No one is happier than me to be entering into Phase 2 in New York City. I, like many others, feel frustration. I wonder if we will ever get back to normal, whatever that is. The practice of law since March has become anything but normal; and if I hear one more person say how great Skype and zoom is I will scream! As a divorce lawyer, mediator, collaborative attorney, legal counselor, and spiritual director I say, “Nay,” to Skype. As the Marvin Gaye and Tammi Terrell song goes; “There ain’t nothing like the real thing, baby.” In my role as attorney, mediator, legal counselor, and spiritual director I accompany my clients. Accompaniment means to walk with and be with someone during an experience or crisis. Nothing can take the place of looking into someone’s eyes in a face-to-face meeting and listening to them. Truly listening.
We as human beings are composed of body and soul. We are not talking heads. We are incarnate not disincarnate. The world wants us to be disincarnate, meaning disconnected from our souls, but it is not how we were made by God. Touching, seeing, feeling, listening are key components of relationship and being with someone. During an interaction, the inflection of someone’s voice, the expression on their face, the crook of an eye, the flicker of a smile is lost on electronic devices. There is something terribly lacking and it takes away from being affective and truly understood in the interaction.
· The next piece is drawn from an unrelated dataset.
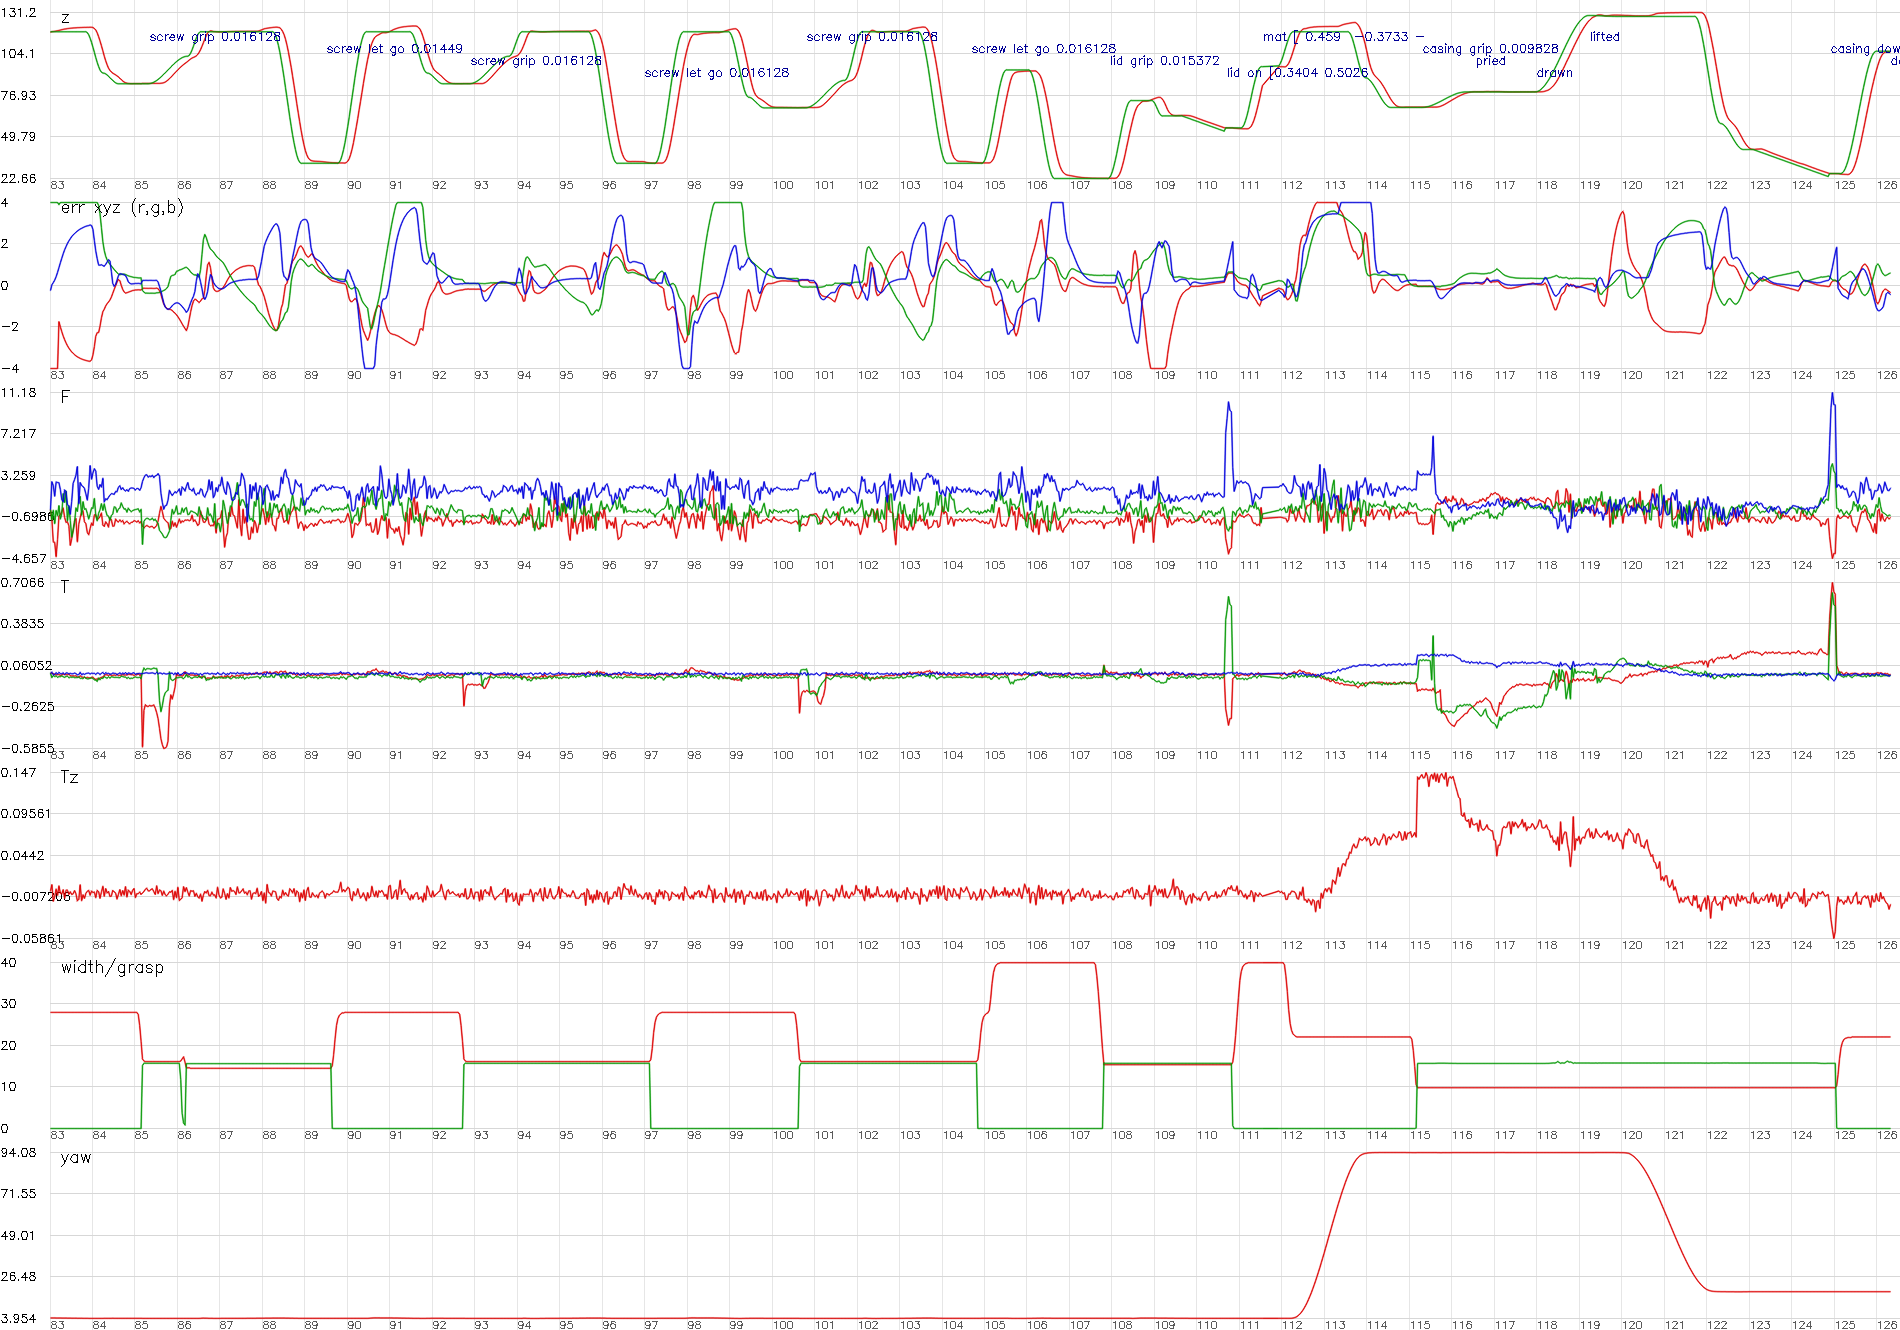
As for skyping, family court in Matrimonial court appearances, that is a case (no pun intended) where it fails miserably. There is difficulty in knowing when to speak, everyone talks at the same time, and it lacks formality, which the law requires to be authoritative. There is a limited time given and it feels rushed. When an attorney appears in court with their clients in matrimonial cases there is a reality and authority, a sense of this means “business.” The attorneys for the spouses can speak to one another, the parties may speak to each other, when the case is called, they hear what the Judge says and have an “experience.” They see what court and divorce is about. On Skype there is a coldness and sterility. Judges and attorneys are more cavalier in their approach. It lacks empathy and humanity. A Skype call is a barrier to true communication and getting down to “business.”
After the Skype call, the stress and drama begin – trying to prepare orders and have two attorneys (or three attorneys if there is an attorney for the child,) and both spouses sign a document. Emailing, scanning, uploading, follow up is daunting. In this process there is no real time to explain what they are signing, and they do not understand what went on. It also lacks the formality of signing a document in court and submitting it to the Judge. There this is very detrimental to settling and finalizing the divorce as it may lead to confusion and delay. There is a laissez faire attitude when adjourning cases some of which has to do with not knowing if there will continued use of skype and pushing the can down the road.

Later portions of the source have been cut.